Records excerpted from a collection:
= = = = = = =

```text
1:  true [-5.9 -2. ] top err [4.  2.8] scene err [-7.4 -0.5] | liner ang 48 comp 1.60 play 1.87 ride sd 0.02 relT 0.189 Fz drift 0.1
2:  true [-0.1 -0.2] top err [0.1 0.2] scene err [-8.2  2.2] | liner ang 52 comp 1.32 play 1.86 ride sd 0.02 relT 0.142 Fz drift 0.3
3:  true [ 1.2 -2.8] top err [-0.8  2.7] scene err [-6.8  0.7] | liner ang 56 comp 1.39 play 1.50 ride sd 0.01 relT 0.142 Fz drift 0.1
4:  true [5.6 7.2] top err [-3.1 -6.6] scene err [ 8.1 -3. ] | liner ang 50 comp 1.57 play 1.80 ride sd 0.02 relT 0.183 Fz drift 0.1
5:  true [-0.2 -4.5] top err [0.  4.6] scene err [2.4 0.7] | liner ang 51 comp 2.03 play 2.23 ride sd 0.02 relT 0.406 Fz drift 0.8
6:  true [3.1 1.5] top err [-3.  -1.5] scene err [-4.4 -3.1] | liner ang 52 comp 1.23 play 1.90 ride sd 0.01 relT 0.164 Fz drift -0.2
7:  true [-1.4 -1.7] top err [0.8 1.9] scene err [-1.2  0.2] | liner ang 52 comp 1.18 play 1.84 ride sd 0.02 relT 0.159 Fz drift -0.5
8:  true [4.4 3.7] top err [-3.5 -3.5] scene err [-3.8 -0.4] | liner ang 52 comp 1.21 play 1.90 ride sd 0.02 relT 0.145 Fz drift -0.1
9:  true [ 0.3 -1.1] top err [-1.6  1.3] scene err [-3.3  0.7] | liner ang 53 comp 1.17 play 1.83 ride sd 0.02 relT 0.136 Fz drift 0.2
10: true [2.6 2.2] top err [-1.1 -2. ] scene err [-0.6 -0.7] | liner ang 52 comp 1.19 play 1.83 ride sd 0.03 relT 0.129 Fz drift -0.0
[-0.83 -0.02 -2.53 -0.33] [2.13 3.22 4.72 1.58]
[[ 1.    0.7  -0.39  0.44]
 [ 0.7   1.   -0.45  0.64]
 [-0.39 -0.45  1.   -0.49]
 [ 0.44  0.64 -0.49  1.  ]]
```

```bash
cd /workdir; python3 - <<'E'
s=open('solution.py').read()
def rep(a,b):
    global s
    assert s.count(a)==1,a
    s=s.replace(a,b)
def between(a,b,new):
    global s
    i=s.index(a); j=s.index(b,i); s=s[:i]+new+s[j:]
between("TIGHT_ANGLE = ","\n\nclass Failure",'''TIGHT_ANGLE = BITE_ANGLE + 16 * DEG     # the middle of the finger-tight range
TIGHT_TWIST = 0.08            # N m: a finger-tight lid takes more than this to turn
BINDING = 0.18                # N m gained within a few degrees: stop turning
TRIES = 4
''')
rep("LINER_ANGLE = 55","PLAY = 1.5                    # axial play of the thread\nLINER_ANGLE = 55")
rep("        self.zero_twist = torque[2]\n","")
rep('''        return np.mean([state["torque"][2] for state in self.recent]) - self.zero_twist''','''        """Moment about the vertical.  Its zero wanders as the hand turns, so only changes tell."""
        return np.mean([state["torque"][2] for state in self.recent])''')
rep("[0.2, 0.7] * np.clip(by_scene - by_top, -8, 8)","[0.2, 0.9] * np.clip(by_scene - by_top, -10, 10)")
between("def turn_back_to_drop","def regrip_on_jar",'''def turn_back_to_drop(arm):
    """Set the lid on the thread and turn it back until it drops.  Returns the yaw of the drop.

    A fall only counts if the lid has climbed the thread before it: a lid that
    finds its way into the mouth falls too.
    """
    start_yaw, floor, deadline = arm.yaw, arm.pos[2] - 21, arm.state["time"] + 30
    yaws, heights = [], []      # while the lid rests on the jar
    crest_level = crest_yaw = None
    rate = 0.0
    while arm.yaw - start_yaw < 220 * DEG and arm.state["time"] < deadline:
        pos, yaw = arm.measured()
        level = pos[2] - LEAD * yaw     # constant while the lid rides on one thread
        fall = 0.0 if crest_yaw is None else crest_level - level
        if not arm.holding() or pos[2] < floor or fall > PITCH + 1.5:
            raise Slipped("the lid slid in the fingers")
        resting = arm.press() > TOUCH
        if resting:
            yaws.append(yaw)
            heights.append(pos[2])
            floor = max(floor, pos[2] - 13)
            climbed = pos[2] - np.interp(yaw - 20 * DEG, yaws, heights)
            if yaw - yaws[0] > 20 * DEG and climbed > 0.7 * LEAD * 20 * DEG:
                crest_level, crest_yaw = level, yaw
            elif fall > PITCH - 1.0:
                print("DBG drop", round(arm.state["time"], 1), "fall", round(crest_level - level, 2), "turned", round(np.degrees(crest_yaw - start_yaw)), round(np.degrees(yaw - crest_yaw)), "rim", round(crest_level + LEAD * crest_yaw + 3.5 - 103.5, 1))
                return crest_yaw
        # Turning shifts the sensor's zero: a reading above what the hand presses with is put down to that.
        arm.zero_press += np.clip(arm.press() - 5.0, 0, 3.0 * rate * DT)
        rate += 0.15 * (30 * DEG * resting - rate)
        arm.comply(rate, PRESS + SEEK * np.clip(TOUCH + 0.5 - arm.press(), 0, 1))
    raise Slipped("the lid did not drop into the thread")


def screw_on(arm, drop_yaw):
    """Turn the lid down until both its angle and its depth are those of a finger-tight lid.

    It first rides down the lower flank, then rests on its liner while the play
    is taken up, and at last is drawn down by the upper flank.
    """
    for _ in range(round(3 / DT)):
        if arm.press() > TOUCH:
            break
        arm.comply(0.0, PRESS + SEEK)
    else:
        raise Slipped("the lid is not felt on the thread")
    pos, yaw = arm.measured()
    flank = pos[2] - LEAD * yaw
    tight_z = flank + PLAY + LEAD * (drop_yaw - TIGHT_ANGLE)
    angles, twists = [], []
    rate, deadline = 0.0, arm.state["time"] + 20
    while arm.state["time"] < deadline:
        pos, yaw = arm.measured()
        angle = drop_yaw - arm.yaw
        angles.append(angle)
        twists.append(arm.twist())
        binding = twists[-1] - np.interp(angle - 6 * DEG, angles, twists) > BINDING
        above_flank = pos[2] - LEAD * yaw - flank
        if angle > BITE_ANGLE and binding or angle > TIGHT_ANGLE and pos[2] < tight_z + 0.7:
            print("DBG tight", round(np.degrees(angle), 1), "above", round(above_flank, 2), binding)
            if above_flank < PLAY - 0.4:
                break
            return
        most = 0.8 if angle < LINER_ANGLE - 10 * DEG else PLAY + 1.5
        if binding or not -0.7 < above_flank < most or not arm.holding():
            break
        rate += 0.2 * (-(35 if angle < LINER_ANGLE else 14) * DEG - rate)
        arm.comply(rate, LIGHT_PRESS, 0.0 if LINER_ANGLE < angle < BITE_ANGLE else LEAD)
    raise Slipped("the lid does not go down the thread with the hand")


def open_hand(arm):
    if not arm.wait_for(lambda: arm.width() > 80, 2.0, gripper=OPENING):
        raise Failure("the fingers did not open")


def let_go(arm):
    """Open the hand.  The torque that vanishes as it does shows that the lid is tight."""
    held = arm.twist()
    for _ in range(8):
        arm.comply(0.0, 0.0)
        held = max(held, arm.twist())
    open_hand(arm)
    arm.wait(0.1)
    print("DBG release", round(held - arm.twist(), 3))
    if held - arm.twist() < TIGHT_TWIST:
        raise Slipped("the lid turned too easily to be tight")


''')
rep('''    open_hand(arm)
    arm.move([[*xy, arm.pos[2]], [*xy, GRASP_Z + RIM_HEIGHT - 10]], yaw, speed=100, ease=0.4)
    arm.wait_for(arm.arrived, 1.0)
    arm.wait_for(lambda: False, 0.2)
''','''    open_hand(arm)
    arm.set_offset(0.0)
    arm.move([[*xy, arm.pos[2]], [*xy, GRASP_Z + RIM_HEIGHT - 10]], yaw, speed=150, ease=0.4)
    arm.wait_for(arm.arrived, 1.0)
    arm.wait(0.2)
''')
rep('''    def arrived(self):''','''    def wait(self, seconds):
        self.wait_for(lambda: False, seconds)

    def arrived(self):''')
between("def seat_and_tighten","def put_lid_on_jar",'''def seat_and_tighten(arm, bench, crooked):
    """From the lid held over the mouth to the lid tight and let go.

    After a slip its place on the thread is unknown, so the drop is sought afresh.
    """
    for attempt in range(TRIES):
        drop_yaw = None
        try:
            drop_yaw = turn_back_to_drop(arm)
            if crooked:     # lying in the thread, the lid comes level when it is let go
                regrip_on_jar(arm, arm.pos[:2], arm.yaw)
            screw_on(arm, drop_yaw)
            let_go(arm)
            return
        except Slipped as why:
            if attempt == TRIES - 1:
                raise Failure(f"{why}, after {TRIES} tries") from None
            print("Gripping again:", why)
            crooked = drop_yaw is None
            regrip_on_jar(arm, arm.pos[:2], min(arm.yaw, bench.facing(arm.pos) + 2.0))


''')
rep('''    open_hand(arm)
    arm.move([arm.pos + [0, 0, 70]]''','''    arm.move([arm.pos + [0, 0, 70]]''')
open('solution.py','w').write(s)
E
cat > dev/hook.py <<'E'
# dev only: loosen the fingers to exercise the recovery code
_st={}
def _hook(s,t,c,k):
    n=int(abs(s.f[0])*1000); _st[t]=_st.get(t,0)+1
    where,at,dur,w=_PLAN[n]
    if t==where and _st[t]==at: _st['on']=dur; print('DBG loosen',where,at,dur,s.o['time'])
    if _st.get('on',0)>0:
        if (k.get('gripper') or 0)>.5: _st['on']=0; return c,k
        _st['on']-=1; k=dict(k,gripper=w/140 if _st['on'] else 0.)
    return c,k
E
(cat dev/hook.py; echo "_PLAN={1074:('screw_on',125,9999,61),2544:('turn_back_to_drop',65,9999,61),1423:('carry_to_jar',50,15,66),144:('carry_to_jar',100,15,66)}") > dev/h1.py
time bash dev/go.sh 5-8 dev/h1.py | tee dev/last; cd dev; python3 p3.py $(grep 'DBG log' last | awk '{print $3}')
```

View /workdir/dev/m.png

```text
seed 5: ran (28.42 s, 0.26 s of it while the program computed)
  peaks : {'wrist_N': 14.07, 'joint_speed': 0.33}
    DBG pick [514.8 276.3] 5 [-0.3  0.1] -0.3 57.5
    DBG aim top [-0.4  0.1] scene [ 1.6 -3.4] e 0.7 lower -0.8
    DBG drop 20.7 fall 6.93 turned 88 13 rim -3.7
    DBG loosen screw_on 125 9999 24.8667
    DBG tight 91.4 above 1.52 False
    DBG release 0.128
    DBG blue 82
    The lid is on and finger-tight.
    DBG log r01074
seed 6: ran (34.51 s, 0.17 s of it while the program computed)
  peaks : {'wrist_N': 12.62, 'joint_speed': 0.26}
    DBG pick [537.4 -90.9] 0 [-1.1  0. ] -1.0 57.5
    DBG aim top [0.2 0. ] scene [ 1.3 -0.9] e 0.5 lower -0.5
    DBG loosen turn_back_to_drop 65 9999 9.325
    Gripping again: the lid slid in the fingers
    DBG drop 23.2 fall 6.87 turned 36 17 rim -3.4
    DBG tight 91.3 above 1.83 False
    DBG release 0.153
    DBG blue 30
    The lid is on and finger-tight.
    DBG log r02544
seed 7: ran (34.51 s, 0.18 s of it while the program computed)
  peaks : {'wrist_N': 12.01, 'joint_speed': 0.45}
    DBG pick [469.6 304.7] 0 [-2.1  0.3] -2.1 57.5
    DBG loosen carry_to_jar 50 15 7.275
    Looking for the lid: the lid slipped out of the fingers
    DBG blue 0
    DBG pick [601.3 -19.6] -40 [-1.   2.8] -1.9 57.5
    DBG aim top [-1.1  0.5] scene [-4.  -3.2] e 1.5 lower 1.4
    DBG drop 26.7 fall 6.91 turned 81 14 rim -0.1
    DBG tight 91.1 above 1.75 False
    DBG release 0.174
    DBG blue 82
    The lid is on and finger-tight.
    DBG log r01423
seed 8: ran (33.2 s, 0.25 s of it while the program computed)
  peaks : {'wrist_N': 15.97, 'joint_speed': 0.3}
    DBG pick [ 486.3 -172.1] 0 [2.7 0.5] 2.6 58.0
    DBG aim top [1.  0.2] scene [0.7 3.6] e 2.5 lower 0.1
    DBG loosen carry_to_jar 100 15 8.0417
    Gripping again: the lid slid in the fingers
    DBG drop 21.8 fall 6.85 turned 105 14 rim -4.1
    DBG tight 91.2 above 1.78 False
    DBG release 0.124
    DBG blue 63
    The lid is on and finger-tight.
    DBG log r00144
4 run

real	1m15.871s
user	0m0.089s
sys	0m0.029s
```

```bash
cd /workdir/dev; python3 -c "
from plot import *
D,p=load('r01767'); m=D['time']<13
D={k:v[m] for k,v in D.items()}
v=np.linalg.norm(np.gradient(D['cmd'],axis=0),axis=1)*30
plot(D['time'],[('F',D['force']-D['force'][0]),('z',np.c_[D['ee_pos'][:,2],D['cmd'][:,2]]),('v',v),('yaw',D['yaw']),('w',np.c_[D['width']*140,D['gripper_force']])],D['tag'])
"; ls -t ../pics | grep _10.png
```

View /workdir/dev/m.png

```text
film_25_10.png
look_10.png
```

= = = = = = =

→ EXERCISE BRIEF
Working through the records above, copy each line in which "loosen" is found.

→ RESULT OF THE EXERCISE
# dev only: loosen the fingers to exercise the recovery code
    if t==where and _st[t]==at: _st['on']=dur; print('DBG loosen',where,at,dur,s.o['time'])
    DBG loosen screw_on 125 9999 24.8667
    DBG loosen turn_back_to_drop 65 9999 9.325
    DBG loosen carry_to_jar 50 15 7.275
    DBG loosen carry_to_jar 100 15 8.0417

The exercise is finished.